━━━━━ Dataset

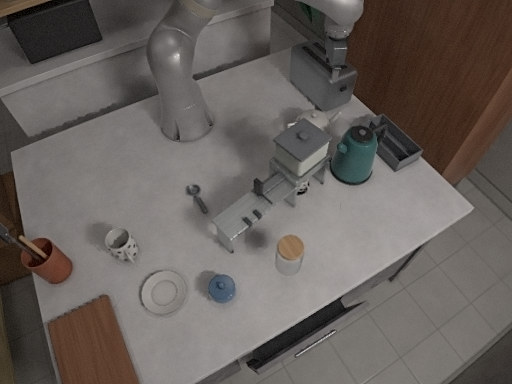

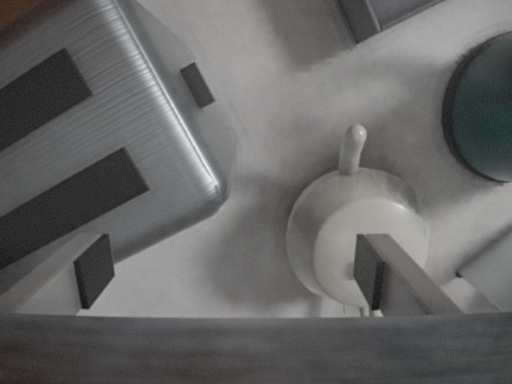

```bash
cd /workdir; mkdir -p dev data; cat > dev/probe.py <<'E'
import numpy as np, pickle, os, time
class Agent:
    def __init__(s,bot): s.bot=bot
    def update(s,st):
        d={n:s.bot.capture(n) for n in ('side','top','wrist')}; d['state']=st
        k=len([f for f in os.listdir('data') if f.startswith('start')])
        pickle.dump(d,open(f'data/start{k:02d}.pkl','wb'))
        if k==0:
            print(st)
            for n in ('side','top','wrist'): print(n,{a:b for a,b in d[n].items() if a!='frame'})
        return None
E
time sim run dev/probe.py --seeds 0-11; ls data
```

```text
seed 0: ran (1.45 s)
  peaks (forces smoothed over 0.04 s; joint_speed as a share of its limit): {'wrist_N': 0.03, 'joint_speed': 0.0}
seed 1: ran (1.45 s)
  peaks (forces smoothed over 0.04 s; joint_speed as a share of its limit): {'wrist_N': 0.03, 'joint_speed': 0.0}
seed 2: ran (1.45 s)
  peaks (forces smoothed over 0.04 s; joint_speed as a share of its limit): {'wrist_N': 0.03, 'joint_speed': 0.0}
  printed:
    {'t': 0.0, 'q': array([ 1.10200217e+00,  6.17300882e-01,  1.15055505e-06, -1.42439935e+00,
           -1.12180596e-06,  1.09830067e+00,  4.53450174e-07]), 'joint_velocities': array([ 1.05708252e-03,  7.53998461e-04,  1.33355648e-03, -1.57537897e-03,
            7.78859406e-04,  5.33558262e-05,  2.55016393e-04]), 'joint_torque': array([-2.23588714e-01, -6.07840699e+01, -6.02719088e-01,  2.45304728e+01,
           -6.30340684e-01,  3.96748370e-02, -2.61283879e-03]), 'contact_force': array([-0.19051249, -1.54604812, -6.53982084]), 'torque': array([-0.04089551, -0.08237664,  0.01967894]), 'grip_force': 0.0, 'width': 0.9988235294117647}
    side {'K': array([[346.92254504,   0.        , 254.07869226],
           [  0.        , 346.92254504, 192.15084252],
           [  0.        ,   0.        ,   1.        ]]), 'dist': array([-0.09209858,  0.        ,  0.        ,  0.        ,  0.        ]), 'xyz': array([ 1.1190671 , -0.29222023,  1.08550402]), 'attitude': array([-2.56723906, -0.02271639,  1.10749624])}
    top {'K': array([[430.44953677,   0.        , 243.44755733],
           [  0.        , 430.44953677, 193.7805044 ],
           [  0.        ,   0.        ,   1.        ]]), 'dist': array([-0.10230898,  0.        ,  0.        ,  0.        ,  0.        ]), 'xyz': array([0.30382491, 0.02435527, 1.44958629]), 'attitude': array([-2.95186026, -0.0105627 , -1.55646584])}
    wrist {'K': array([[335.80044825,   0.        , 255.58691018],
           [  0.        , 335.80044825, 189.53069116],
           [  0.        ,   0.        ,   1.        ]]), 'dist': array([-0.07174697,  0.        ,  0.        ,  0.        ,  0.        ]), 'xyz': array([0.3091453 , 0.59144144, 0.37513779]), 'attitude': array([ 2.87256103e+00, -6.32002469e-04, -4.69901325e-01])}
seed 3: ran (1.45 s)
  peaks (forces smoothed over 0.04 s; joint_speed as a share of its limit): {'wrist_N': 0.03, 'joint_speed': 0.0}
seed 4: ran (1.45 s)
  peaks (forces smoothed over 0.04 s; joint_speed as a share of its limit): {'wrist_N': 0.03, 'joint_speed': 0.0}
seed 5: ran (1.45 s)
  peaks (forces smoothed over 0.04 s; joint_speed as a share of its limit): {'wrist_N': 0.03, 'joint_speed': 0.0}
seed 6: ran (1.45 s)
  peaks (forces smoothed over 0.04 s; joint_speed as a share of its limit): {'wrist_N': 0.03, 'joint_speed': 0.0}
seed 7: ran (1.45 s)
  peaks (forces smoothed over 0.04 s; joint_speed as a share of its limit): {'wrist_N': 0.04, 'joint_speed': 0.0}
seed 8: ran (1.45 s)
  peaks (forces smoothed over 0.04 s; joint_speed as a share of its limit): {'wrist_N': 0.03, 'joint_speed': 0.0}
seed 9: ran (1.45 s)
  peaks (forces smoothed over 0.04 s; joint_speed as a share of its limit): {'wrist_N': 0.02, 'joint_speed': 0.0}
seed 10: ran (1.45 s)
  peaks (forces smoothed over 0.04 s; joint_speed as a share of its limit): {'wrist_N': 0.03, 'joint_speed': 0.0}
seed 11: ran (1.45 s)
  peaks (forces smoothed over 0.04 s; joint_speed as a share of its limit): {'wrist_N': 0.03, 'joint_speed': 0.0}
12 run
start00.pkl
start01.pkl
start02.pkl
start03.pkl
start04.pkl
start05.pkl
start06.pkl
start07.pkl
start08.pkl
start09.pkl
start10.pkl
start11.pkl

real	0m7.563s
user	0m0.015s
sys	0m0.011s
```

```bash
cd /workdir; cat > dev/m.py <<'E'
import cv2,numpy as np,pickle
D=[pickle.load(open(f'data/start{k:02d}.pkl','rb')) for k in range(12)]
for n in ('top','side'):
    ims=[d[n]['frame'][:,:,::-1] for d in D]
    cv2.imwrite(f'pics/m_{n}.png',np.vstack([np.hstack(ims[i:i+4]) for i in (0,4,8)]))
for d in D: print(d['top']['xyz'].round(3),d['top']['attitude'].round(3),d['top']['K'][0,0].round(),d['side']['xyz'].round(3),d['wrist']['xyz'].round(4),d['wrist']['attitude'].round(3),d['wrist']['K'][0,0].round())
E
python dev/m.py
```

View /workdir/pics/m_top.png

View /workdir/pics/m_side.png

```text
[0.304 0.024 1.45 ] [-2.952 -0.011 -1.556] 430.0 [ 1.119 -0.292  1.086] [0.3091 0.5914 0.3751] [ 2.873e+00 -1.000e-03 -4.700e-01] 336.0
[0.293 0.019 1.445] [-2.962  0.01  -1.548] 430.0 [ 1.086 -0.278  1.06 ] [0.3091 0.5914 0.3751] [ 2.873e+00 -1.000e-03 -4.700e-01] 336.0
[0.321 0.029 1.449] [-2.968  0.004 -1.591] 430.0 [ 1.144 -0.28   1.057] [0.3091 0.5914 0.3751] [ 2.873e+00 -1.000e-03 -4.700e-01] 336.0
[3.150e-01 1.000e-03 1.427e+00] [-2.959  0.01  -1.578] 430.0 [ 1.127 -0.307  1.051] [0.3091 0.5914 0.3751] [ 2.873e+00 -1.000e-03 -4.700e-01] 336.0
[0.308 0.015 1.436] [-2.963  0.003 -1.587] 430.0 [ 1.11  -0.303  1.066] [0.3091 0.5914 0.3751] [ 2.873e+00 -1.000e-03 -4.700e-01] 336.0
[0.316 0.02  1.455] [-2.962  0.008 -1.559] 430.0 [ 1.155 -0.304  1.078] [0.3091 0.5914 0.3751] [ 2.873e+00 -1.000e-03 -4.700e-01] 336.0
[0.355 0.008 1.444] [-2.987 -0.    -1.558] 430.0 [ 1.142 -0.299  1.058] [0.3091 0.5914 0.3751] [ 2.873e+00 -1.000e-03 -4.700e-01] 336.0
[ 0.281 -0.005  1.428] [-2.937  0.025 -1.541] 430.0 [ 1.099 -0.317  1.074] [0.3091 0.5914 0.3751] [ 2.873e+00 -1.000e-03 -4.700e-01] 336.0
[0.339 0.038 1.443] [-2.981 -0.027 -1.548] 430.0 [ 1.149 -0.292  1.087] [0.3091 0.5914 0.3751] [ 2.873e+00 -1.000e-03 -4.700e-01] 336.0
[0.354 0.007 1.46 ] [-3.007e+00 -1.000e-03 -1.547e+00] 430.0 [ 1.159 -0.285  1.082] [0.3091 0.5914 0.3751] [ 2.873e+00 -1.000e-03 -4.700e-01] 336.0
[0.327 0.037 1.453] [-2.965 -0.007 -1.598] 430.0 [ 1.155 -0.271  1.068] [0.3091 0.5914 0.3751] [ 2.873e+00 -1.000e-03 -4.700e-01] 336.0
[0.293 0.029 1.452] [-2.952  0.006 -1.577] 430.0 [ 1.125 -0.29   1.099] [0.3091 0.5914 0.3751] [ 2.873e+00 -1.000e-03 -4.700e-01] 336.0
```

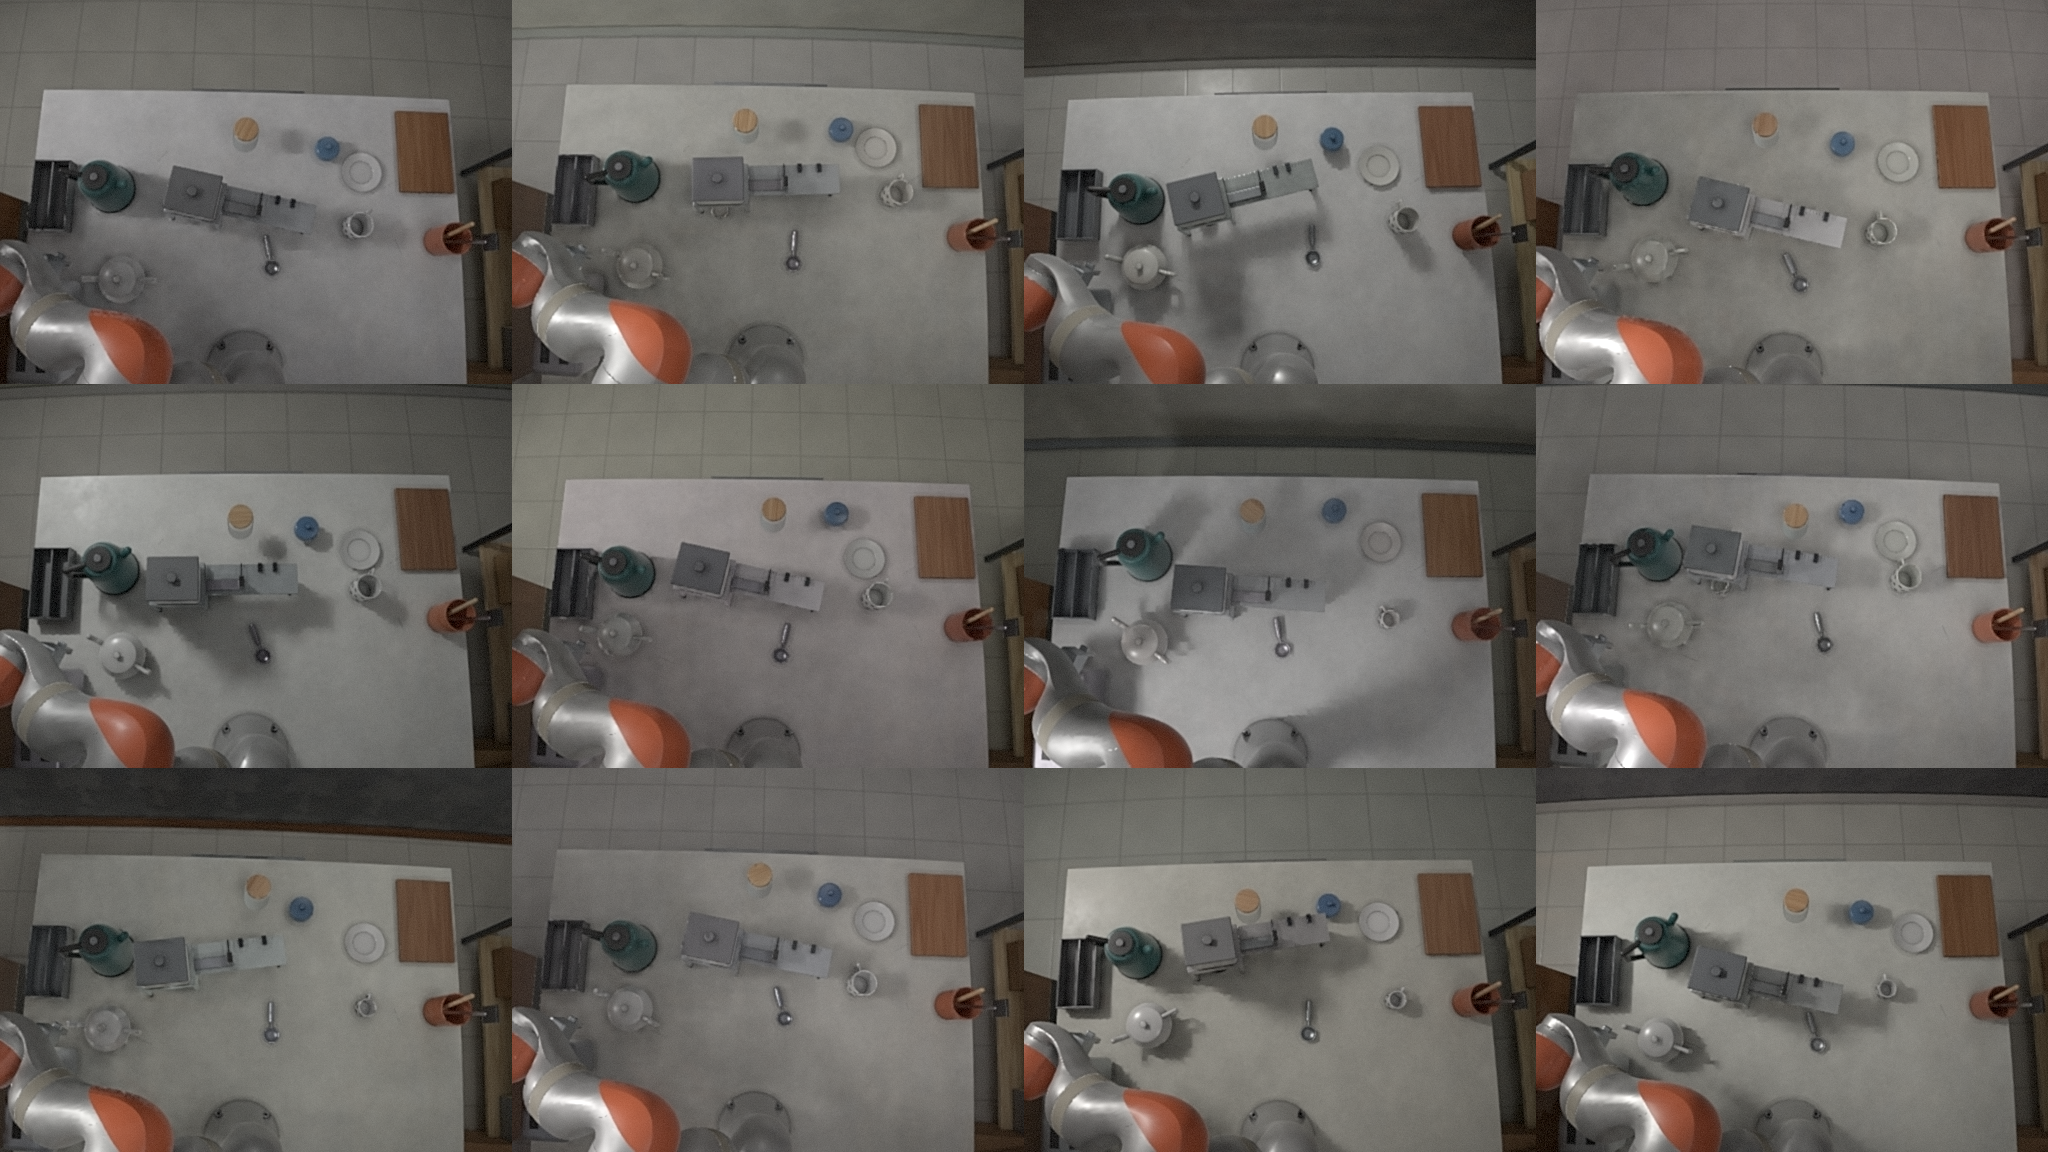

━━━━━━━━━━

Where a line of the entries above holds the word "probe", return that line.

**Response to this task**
cd /workdir; mkdir -p dev data; cat > dev/probe.py <<'E'
time sim run dev/probe.py --seeds 0-11; ls data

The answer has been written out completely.